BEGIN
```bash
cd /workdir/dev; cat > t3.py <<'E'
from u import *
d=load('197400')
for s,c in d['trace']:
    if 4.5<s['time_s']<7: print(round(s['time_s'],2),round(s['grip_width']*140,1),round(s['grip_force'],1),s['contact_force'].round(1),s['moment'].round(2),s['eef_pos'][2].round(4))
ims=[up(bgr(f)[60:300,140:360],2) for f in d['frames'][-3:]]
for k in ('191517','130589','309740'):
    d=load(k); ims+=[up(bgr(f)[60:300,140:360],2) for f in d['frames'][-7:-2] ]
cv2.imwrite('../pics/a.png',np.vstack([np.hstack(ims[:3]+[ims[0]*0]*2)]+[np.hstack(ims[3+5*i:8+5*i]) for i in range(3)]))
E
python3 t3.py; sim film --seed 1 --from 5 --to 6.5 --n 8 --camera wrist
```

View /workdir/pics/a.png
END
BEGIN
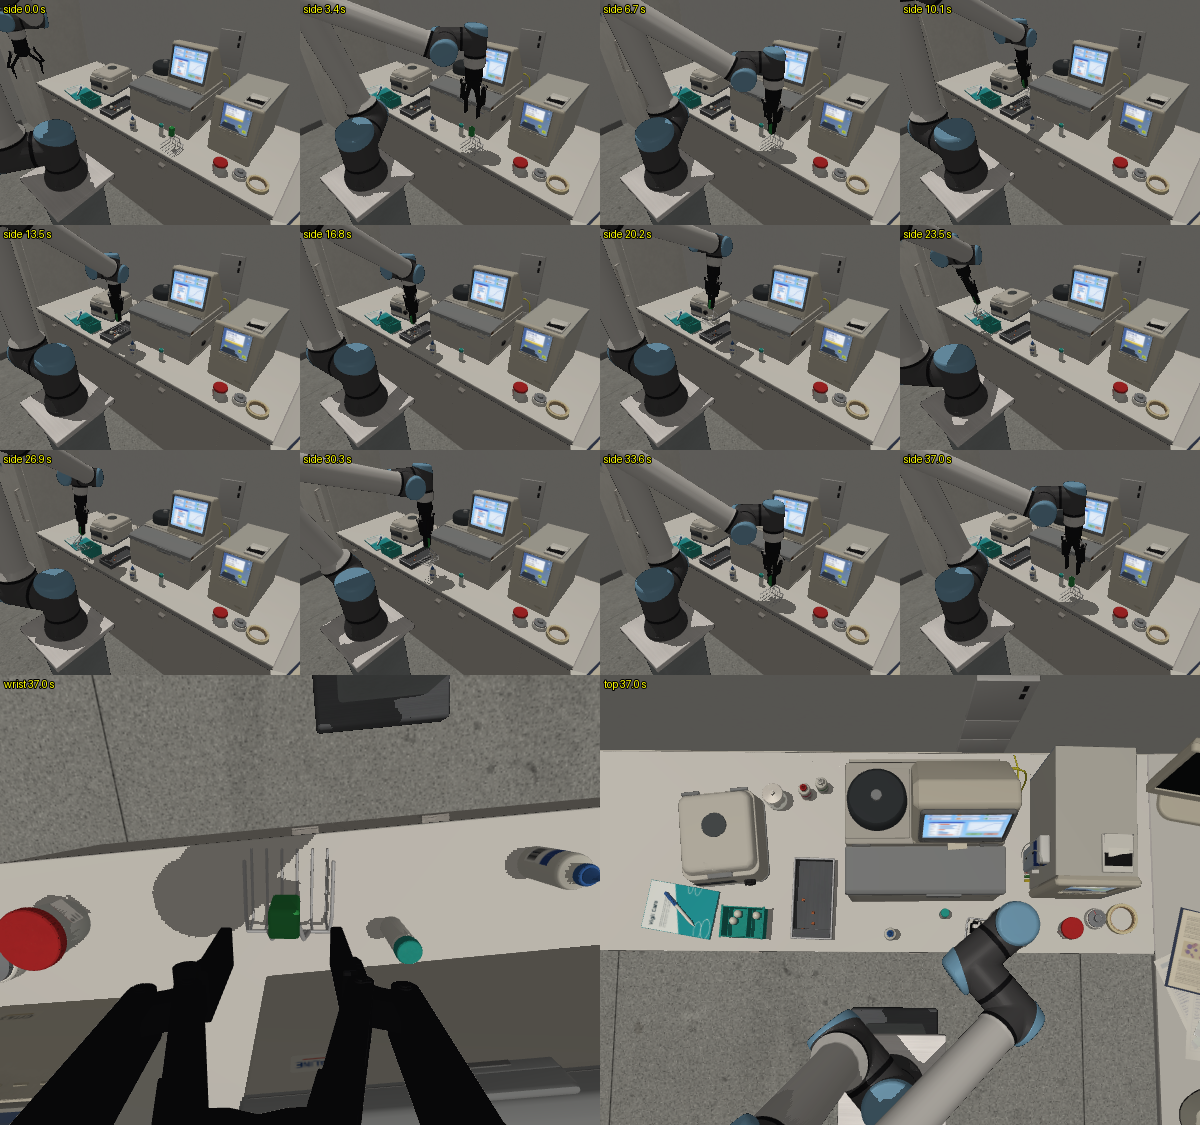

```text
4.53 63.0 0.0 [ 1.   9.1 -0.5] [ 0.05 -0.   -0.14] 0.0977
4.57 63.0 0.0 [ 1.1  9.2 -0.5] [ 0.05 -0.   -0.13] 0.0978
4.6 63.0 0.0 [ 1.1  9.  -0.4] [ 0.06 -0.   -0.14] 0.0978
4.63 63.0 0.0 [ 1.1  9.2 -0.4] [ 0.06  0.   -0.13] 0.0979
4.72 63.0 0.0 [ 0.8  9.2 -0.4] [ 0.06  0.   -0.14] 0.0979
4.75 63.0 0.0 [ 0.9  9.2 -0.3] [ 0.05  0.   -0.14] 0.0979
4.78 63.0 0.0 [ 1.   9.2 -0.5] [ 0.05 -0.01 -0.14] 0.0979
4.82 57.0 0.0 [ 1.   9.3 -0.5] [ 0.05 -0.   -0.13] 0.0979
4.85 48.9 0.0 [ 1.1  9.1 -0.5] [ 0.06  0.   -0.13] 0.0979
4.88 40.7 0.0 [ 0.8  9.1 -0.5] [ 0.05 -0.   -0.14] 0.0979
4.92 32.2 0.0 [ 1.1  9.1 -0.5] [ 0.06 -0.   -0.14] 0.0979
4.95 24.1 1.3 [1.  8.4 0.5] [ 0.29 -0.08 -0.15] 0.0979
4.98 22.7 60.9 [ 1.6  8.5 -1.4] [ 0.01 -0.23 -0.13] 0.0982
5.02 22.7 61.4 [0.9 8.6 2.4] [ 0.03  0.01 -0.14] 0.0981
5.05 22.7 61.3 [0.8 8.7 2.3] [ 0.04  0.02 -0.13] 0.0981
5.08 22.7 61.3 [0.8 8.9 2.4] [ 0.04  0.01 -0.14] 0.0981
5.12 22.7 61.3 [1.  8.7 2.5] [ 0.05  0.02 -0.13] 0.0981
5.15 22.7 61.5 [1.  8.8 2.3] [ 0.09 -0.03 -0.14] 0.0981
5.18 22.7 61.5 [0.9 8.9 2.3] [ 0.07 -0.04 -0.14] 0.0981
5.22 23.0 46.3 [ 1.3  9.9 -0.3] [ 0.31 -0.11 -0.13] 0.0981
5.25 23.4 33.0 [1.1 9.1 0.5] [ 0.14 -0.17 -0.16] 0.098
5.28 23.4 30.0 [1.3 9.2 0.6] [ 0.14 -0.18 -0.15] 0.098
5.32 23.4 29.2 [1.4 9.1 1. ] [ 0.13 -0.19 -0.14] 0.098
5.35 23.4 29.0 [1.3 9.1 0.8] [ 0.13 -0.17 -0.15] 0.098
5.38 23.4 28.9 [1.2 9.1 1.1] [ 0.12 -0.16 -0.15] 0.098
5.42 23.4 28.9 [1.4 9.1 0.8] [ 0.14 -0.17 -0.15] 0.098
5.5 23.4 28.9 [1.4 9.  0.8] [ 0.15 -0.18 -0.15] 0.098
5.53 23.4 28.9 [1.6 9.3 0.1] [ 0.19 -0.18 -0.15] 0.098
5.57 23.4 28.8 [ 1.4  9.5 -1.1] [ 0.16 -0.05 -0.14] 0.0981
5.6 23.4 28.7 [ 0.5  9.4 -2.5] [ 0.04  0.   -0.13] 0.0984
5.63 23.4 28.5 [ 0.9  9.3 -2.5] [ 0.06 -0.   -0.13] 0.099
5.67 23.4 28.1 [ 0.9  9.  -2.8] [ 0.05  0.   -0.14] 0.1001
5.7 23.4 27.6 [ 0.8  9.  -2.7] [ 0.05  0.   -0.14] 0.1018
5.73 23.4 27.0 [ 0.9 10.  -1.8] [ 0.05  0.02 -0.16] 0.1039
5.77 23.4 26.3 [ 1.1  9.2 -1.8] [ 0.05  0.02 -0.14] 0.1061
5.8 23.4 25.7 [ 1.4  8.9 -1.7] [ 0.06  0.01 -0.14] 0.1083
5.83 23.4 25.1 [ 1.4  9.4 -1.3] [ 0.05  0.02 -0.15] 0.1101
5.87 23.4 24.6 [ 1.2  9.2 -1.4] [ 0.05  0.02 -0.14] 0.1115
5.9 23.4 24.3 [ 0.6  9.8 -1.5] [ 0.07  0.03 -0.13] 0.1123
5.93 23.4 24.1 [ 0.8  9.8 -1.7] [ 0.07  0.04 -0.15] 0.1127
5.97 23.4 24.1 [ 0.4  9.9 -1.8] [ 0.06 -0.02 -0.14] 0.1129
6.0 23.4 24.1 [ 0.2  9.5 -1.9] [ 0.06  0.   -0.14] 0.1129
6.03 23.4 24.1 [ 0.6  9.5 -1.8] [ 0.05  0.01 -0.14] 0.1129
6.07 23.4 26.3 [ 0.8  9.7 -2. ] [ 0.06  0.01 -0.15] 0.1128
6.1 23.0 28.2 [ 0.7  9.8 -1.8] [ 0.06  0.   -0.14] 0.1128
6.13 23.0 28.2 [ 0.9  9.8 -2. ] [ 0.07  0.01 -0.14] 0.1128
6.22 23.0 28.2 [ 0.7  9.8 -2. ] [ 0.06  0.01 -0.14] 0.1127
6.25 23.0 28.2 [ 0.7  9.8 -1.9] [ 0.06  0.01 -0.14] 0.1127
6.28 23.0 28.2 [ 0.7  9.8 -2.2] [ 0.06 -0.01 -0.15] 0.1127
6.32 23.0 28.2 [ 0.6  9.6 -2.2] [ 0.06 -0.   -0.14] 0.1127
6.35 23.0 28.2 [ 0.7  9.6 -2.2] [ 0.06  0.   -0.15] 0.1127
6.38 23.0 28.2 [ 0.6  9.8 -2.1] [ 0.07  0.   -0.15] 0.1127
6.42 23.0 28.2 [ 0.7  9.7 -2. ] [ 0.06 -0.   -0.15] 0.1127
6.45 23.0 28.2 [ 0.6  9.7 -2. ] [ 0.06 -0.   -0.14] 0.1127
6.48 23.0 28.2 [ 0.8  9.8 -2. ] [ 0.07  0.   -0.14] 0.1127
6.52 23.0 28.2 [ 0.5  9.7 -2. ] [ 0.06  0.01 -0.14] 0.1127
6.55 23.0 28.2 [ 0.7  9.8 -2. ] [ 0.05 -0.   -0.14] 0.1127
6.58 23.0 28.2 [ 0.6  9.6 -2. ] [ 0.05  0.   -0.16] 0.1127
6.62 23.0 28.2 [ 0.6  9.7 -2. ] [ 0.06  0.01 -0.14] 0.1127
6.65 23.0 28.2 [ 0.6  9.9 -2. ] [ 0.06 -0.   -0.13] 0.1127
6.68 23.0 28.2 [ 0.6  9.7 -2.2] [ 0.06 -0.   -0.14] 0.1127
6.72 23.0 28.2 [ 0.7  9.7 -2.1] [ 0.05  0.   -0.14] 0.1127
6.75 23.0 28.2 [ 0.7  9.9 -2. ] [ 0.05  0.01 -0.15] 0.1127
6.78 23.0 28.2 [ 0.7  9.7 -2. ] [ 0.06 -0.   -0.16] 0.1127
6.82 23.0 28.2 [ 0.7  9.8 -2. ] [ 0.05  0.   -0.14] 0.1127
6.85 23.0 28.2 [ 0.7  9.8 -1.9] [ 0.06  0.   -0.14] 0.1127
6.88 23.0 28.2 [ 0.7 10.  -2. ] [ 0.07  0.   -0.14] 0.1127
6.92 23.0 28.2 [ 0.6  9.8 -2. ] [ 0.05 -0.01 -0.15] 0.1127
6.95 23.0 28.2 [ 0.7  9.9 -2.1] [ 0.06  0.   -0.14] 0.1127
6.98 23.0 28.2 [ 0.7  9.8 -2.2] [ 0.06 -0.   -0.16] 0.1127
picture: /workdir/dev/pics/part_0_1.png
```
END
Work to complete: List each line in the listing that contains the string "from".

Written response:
from u import *
python3 t3.py; sim film --seed 1 --from 5 --to 6.5 --n 8 --camera wrist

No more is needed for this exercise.